Tonight was the eighth anniversary of the night she and Frank had met. Joy never celebrated their wedding anniversary. It was New Year's Eve that meant everything to her, the night Joy hoped Frank would fall in love with her again.

She snapped the lid of her compact shut and checked the clock again: 6.15 p.m. It was a quarter into cocktail hour now. Joy wasn't finished getting ready and made a point of never drinking until after she was fully dressed. That was one of Joy's rules, along with no drink in the bedroom, no drink without mixers, no drink on a Wednesday (Thursday was drinks party day), no drink in front of Frank's business partners, and no drink at lunchtime, unless you had your own driver with you. Joy had so many rules, she reasoned, that it was a wonder she ever managed to have a drink at all. Anyway, it was now after six o'clock, which was the time when
all
civilized people had their first cocktail and those silly rules of hers were made to be broken. She walked barefoot out to the drawing room and over to the bar. The small Frigidaire was already stocked with ice and a large cocktail glass, which saved five minutes of messing about. It also prevented the glass from filling with melted ice and diluting the alcohol because, let's face it, Joy thought, there is nothing viler than a watery cocktail.

Joy scooped the ice into the tall mixing glass, measured out three jiggers of gin and two of dry vermouth, gave the mixture a brief stir, poured it to the rim of the frozen triangle and threw it back.

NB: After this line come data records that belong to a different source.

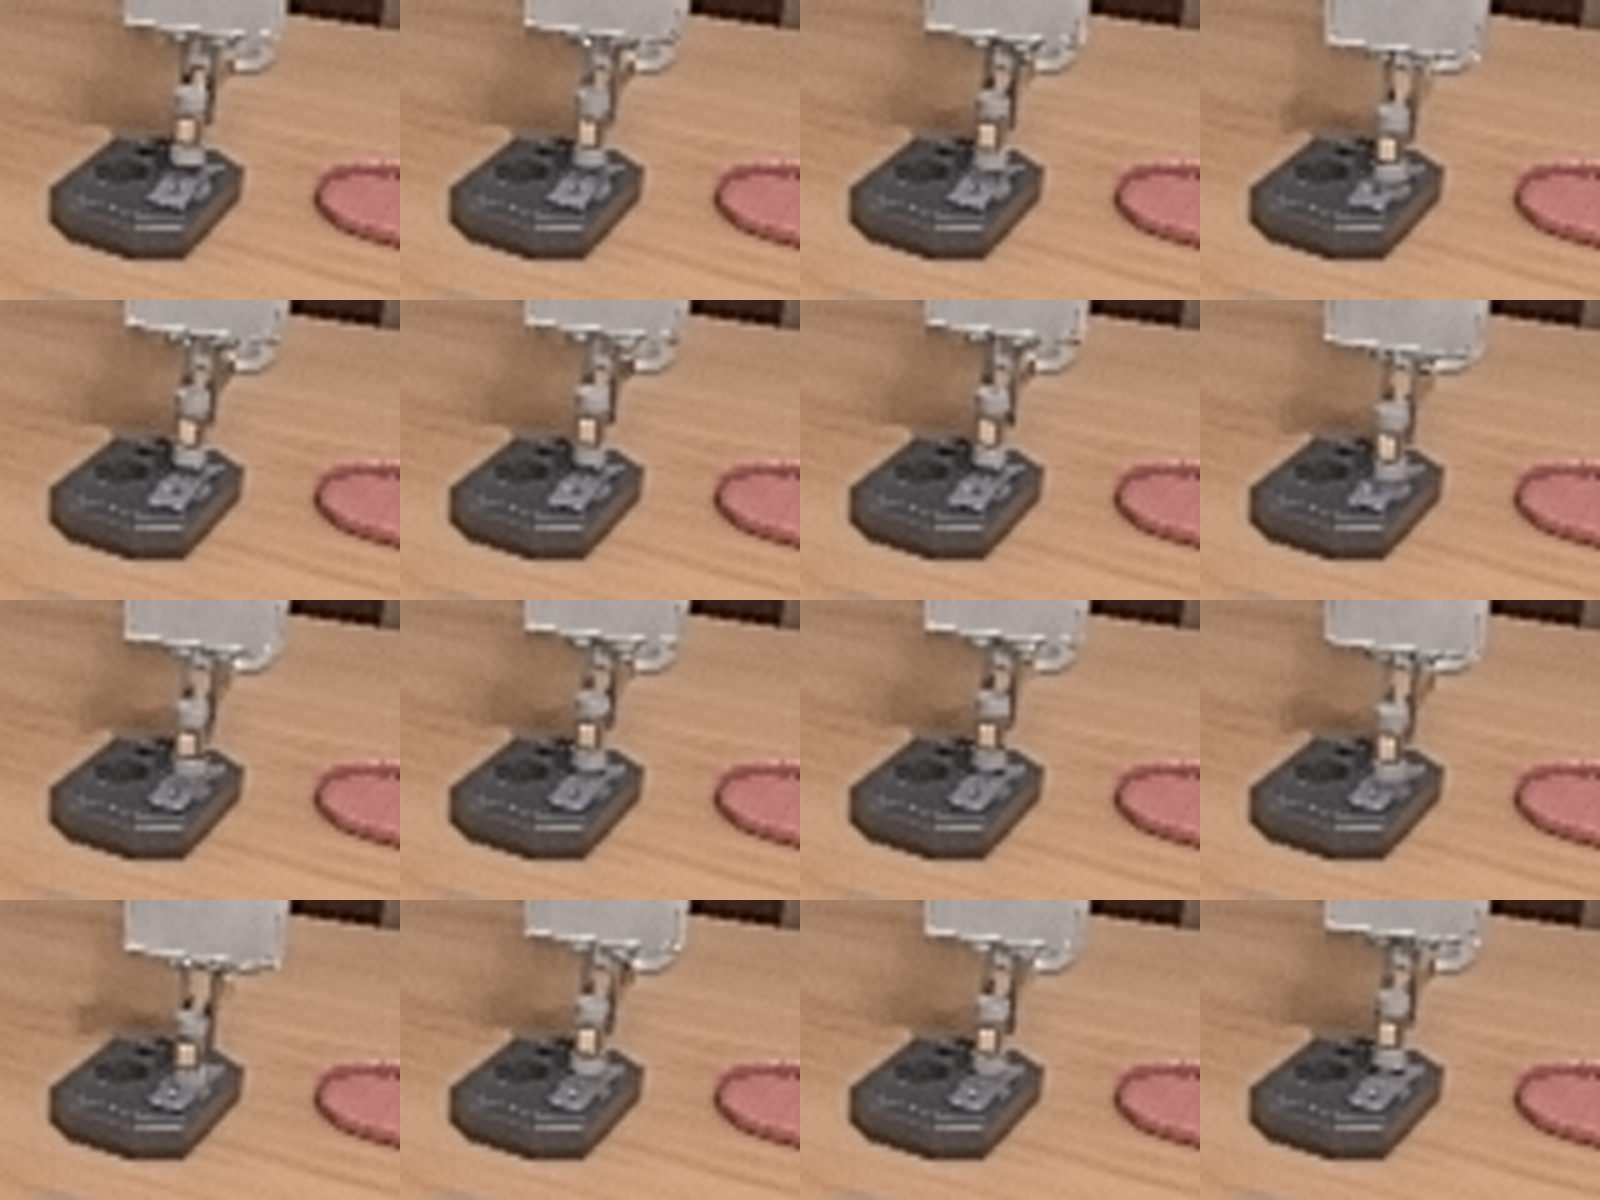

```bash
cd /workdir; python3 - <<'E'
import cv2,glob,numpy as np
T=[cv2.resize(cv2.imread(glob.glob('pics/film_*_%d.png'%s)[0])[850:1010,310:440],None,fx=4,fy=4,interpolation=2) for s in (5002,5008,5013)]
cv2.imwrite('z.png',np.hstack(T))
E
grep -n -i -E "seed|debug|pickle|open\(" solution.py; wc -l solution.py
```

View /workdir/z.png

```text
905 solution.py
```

Her head was barely upright as she poured the second one, paused briefly to draw breath and drank it back too. She could relax now. She carefully measured out two and a half measures of gin and one of vermouth back into the mixing glass on top of some ice. Then she took out some olives, sticks and peeled off a lemon rind, pushing it around the edge of a fresh glass and arranged all the accessories on a mirrored tray. She took a quick mouthful out of the mixing glass, just to taste, and spilled it down her chin but, as Joy reached for a napkin, she found there were none in the napkin tray.